Does Elite Dangerous properly simulate space?

There's a mechanic in Elite: Dangerous called "flight assist". Enabled by default, this causes a ship to behave as if it was in atmosphere. However, you can disable flight assist and your ship will behave as if it was indeed in space.

In fact, disabling flight assist is a common tactic, boosting ahead to before disabling flight assist and turning around, allowing a pilot to fire at a chasing ship while still maintaining distance.

So the real answer is that Elite: Dangerous uses a bit of both.


Sort of

Basically, during combat, docking and other non-distance-travelling, a ship in Elite: Dangerous follows a basic Newtonian physics flight model, but there are limits set to make dogfights possible that do make things somewhat like flying a plane in atmosphere.

The basic flight physics model is Newtonian [1] [2] with proper rigid body physics model, but there is a fly-by-wire system in your ship that constrains your angular and linear velocity to a common reference frame. This level of constraint on your ship cannot be disabled. This is specifically designed to make close-range tactical dogfighting possible. With a non-constrained newtonian physics model (no common reference frame, no top speeds, etc), instead of dogfighting with other ships you'd pass them quickly by as you exchange a few shots, and then never be able to catch up to them again ("jousting").

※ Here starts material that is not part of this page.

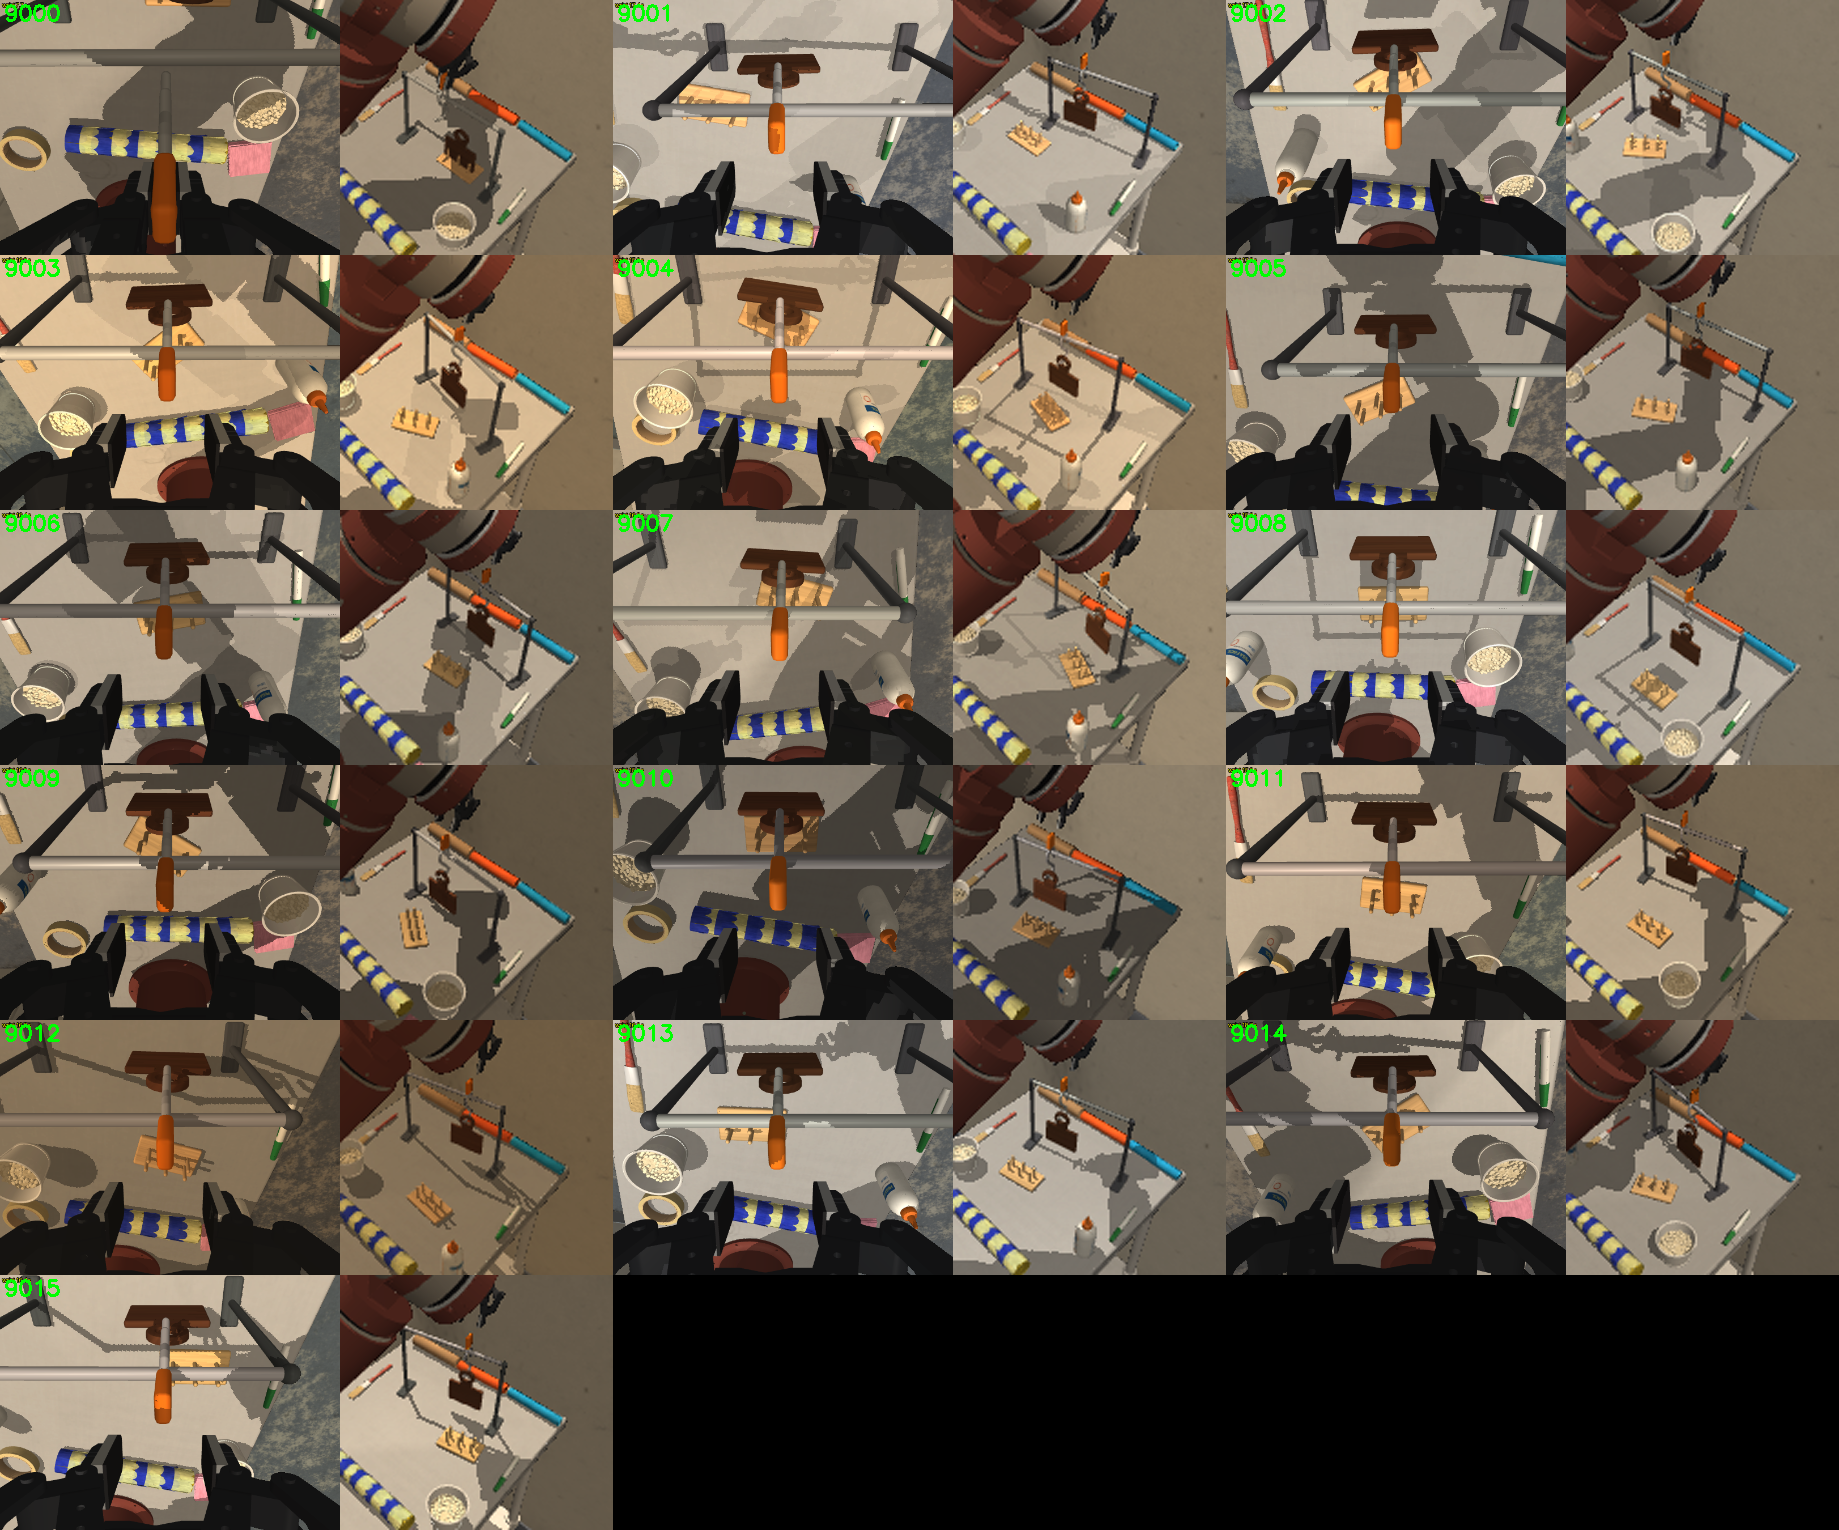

In addition to those constraints, there is a default of flight assist on that further limits your ship, so that your ship is moving in the same direction it is pointed, and so that you control a forward/backward throttle (speed setting) instead of directly controlling the forward/backward thrusters. It will use all available thrusters to perform the maneuver you want, even if you don't touch the controls for them. (in other words, pull back on the stick and your ship starts to point upwards, and both upward and forward thrusters are used to change your ship's movement to that new direction) It also seems to limit your non-forward movement speed more than it is without it. You can disable flight assist, enabling your ship to "skid" through turns (change the angle of the ship faster than the direction of motion changes), fly backwards, etc.

There's also a separately optional "rotational correction" feature, that sets your ship's frame of reference to the rotating station's rotating reference when you're docking in a rotating station. Landing inside of a rotation space station without that would be very tricky.

While you do have a full six degrees of freedom, most ships have significantly more forward thrust/throttle than any other thrust direction, and very limited yaw. This means that if you want to turn left, you'll find a direct leftward yaw to be very slow, and instead will want to either roll left and pitch up, or roll right and pitch down. Because of the cockpit design, most people would find turning left with a left roll easier to work with. You don't bank, however, you would roll a full 90 degrees and pitch. Or you might do some roll, pitch and yaw all at once to get turned left as fast as possible, and that could look a bit like banking. Depending on your controller set up, you might want a certain amount of "yaw into roll", which is an option in the settings.

To specifically answer the questions in your last paragraph: with flight assist off: You don't really have "throttle" anymore, you have thruster controls. If you leave the "throttle" on, you'll eventually reach your top speed. If you want to stop moving, you have to provide the correct amount of thrust in the opposite direction. When you start to rotate in one direction, you have to apply counter-rotation thrusters in the same amount to stop the rotation.

Your ship's power source is a hydrogen fusion reactor, and I believe the thrusters are ion drives or something like that. Basically that means while you do use fuel, the fuel usage is fairly constant in newtonian flight, and the mass reduction is very slow. In other words: not at all like real rockets where fuel mass is a huge deal.

In addition to the basic newtonian physics flight that you use for combat, docking, etc, there is a "frame shift drive" that allows for faster than light "supercruising" within a system and fairly instantaneous jumps between systems. One further non-realistic detail is that you cannot move between systems without using the jump facility of your frame shift drive. If you try to "supercruise" to a star in another system, there simply won't be anything there when you get there.

Most players use flight assist on most of the time, because flight assist off is hard. Experienced players will briefly toggle flight assist off to facilitate faster turning in a dogfight, or other maneuvers. Some of that can actually be accomplished by using vertical thrusters during the turn, which pretty much tells your flight assist computer that you want to skid into the turn and then lets you rotate a bit faster.

Here is a nice video tutorial on the differences between flight assist on and off:

Here are a set of Elite: Dangerous tutorial videos that include several on flying with flight assist off: https://www.youtube.com/playlist?list=PLU396ir67nHiJwEswBslJORR9YFG7qRU2

And Isinona has a whole "Flight Assist Off" series of videos, where he shows his various exploits in E:D, always flying with flight assist off: https://www.youtube.com/user/Isinona


Your ship behaves like it's in space all the time. Flight assist allows for the ship to fly with the computer firing reverse thrusters to keep you stable with every move. The computer counters it for you. But you turn it off and the computer won't counter your moves so you spin in space like you normally would unless you counter it manually.